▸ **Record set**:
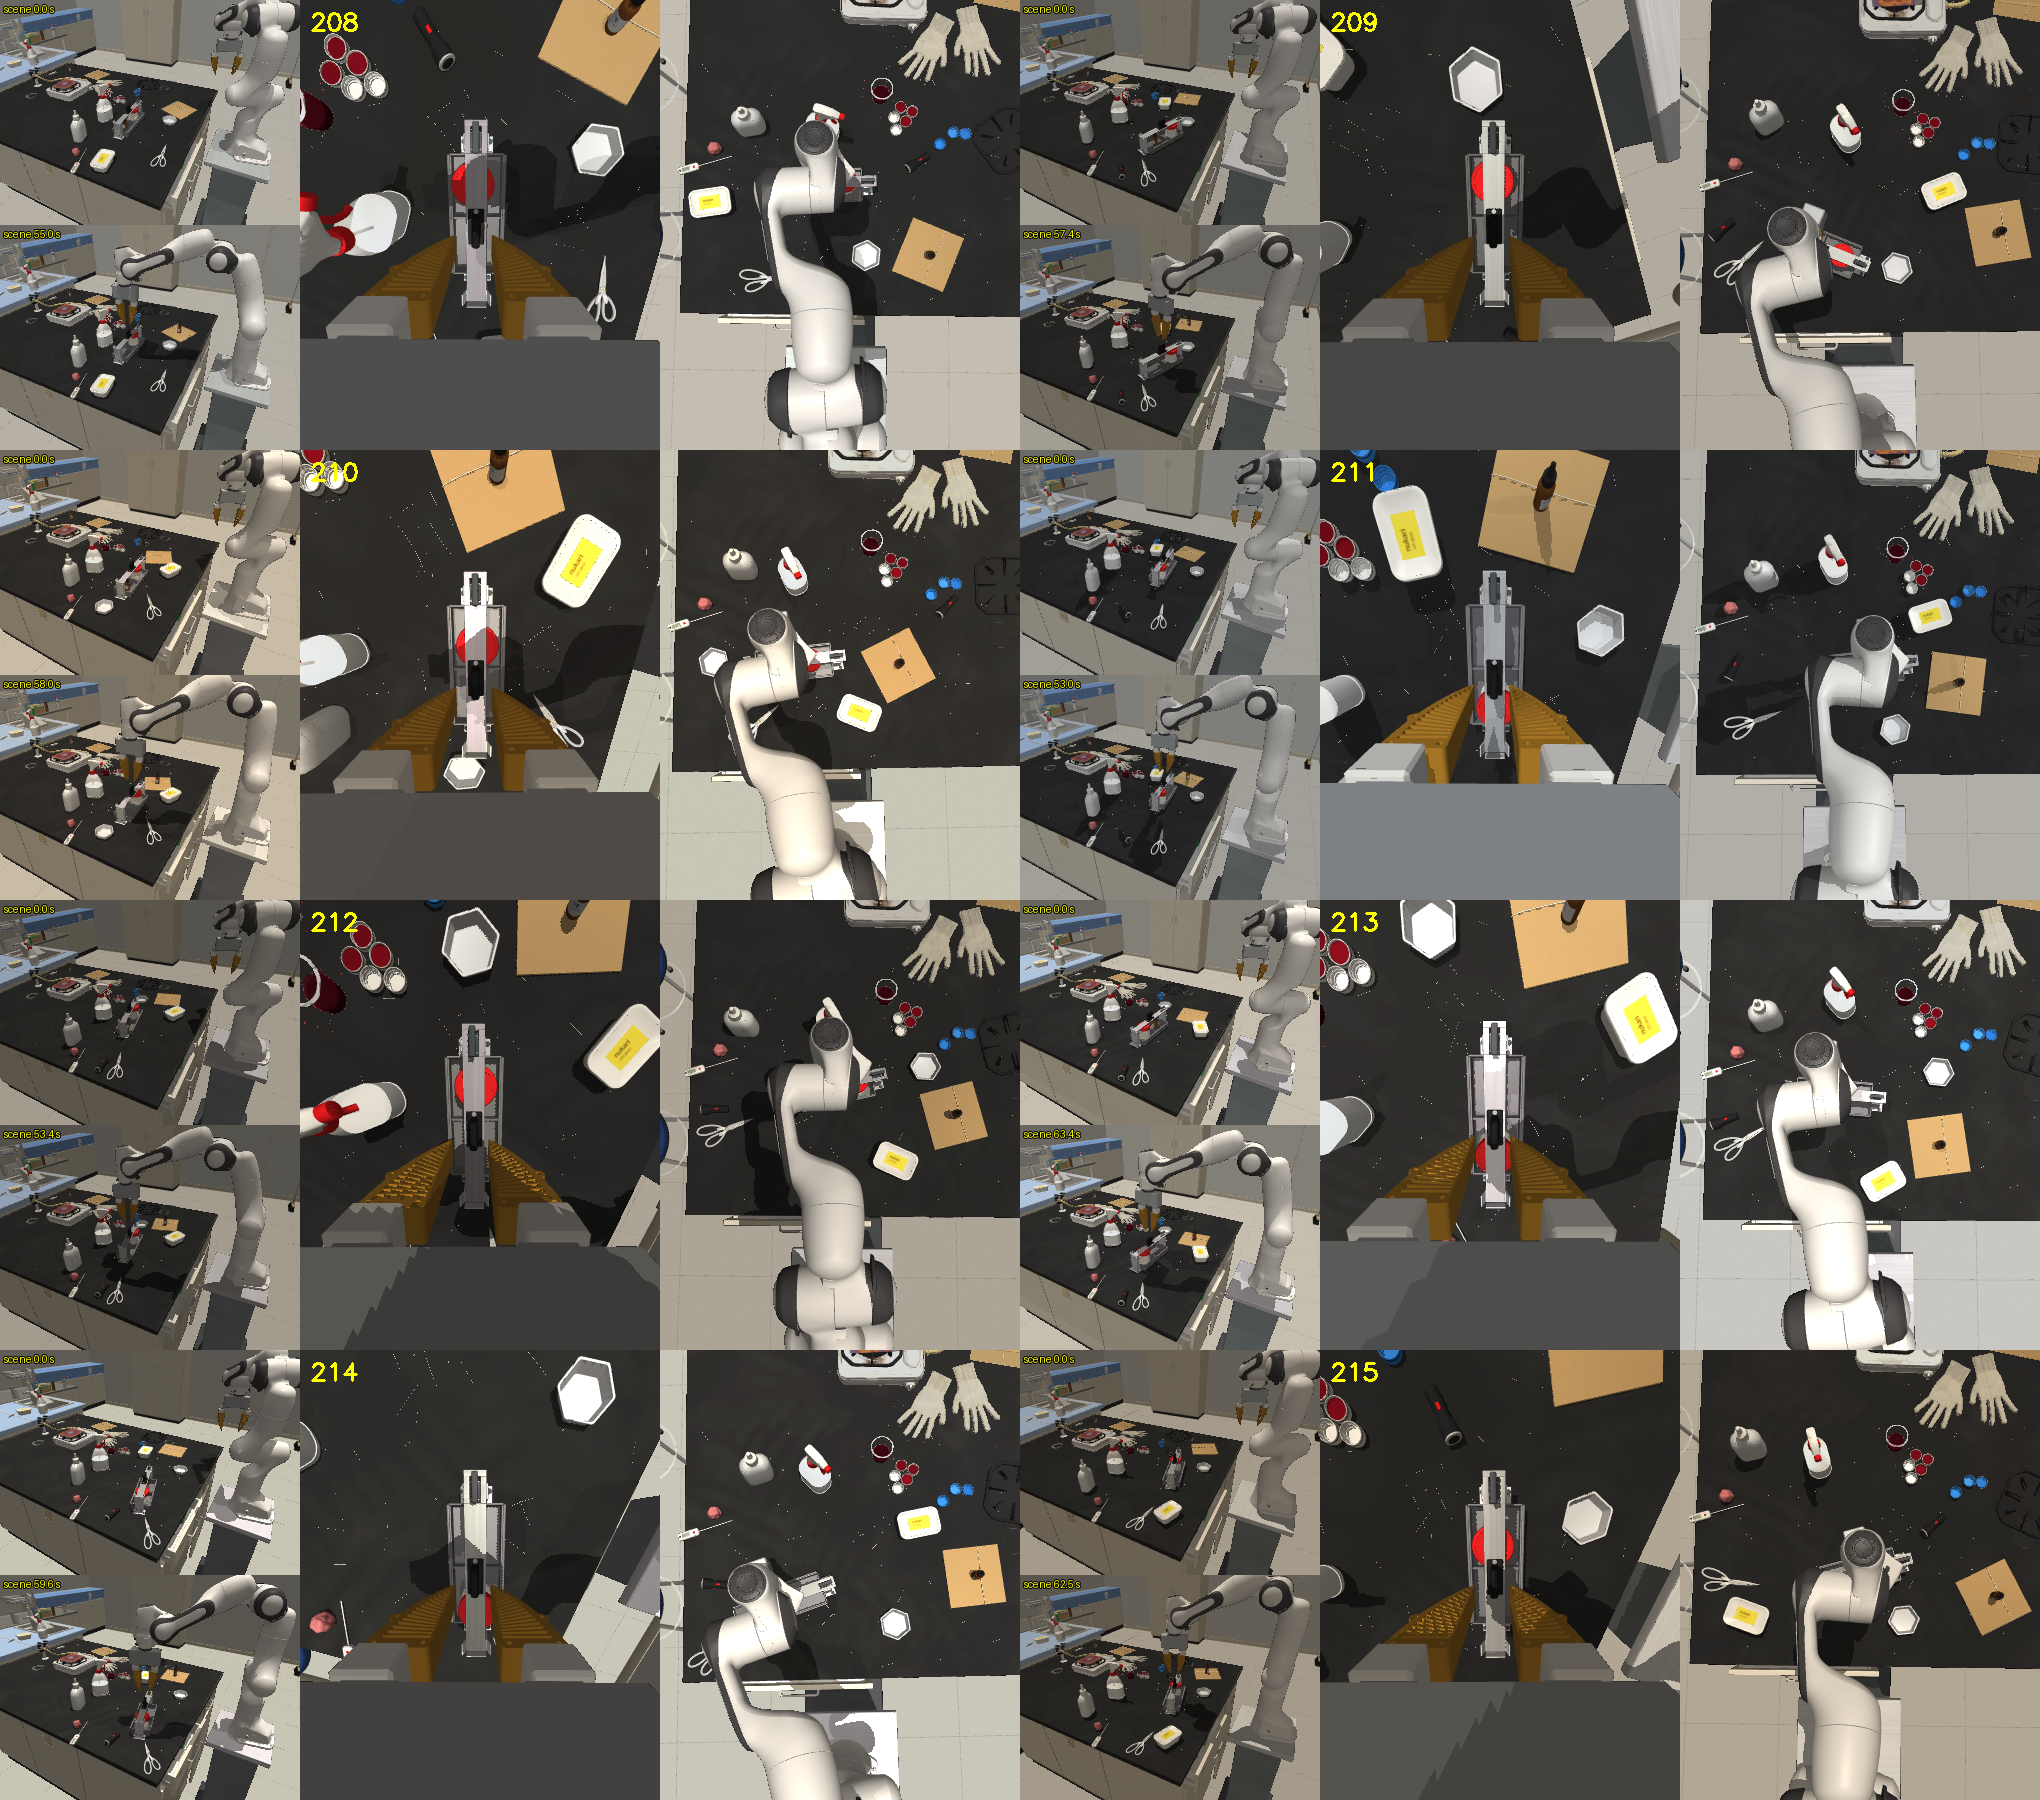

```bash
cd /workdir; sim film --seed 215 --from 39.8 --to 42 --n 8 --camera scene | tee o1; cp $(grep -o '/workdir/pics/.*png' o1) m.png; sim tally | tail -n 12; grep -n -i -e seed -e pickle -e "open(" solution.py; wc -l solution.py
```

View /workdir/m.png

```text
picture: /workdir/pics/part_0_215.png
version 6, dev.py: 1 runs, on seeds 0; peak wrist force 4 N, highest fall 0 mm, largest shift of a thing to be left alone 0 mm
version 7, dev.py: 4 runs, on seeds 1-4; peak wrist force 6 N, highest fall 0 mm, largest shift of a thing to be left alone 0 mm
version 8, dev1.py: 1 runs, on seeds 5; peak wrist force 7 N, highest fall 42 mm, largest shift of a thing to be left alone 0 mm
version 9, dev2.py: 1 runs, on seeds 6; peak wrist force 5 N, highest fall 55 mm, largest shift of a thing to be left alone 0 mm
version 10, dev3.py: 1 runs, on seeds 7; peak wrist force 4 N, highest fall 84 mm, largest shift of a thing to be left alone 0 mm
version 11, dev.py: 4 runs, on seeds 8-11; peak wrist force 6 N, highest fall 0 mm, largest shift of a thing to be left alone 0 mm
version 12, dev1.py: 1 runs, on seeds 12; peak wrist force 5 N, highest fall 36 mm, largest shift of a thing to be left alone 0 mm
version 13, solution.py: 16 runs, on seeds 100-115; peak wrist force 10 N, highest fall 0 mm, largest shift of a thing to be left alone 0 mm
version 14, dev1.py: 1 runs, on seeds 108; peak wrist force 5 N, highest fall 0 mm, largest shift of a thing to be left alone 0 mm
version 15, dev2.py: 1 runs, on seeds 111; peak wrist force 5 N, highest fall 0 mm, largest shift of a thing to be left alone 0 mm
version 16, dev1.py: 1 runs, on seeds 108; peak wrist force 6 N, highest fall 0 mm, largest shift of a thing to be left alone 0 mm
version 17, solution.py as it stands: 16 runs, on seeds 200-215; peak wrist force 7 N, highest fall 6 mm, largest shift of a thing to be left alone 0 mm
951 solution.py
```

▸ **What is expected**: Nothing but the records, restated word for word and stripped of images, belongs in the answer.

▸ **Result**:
```bash
cd /workdir; sim film --seed 215 --from 39.8 --to 42 --n 8 --camera scene | tee o1; cp $(grep -o '/workdir/pics/.*png' o1) m.png; sim tally | tail -n 12; grep -n -i -e seed -e pickle -e "open(" solution.py; wc -l solution.py
```

View /workdir/m.png

```text
picture: /workdir/pics/part_0_215.png
version 6, dev.py: 1 runs, on seeds 0; peak wrist force 4 N, highest fall 0 mm, largest shift of a thing to be left alone 0 mm
version 7, dev.py: 4 runs, on seeds 1-4; peak wrist force 6 N, highest fall 0 mm, largest shift of a thing to be left alone 0 mm
version 8, dev1.py: 1 runs, on seeds 5; peak wrist force 7 N, highest fall 42 mm, largest shift of a thing to be left alone 0 mm
version 9, dev2.py: 1 runs, on seeds 6; peak wrist force 5 N, highest fall 55 mm, largest shift of a thing to be left alone 0 mm
version 10, dev3.py: 1 runs, on seeds 7; peak wrist force 4 N, highest fall 84 mm, largest shift of a thing to be left alone 0 mm
version 11, dev.py: 4 runs, on seeds 8-11; peak wrist force 6 N, highest fall 0 mm, largest shift of a thing to be left alone 0 mm
version 12, dev1.py: 1 runs, on seeds 12; peak wrist force 5 N, highest fall 36 mm, largest shift of a thing to be left alone 0 mm
version 13, solution.py: 16 runs, on seeds 100-115; peak wrist force 10 N, highest fall 0 mm, largest shift of a thing to be left alone 0 mm
version 14, dev1.py: 1 runs, on seeds 108; peak wrist force 5 N, highest fall 0 mm, largest shift of a thing to be left alone 0 mm
version 15, dev2.py: 1 runs, on seeds 111; peak wrist force 5 N, highest fall 0 mm, largest shift of a thing to be left alone 0 mm
version 16, dev1.py: 1 runs, on seeds 108; peak wrist force 6 N, highest fall 0 mm, largest shift of a thing to be left alone 0 mm
version 17, solution.py as it stands: 16 runs, on seeds 200-215; peak wrist force 7 N, highest fall 6 mm, largest shift of a thing to be left alone 0 mm
951 solution.py
```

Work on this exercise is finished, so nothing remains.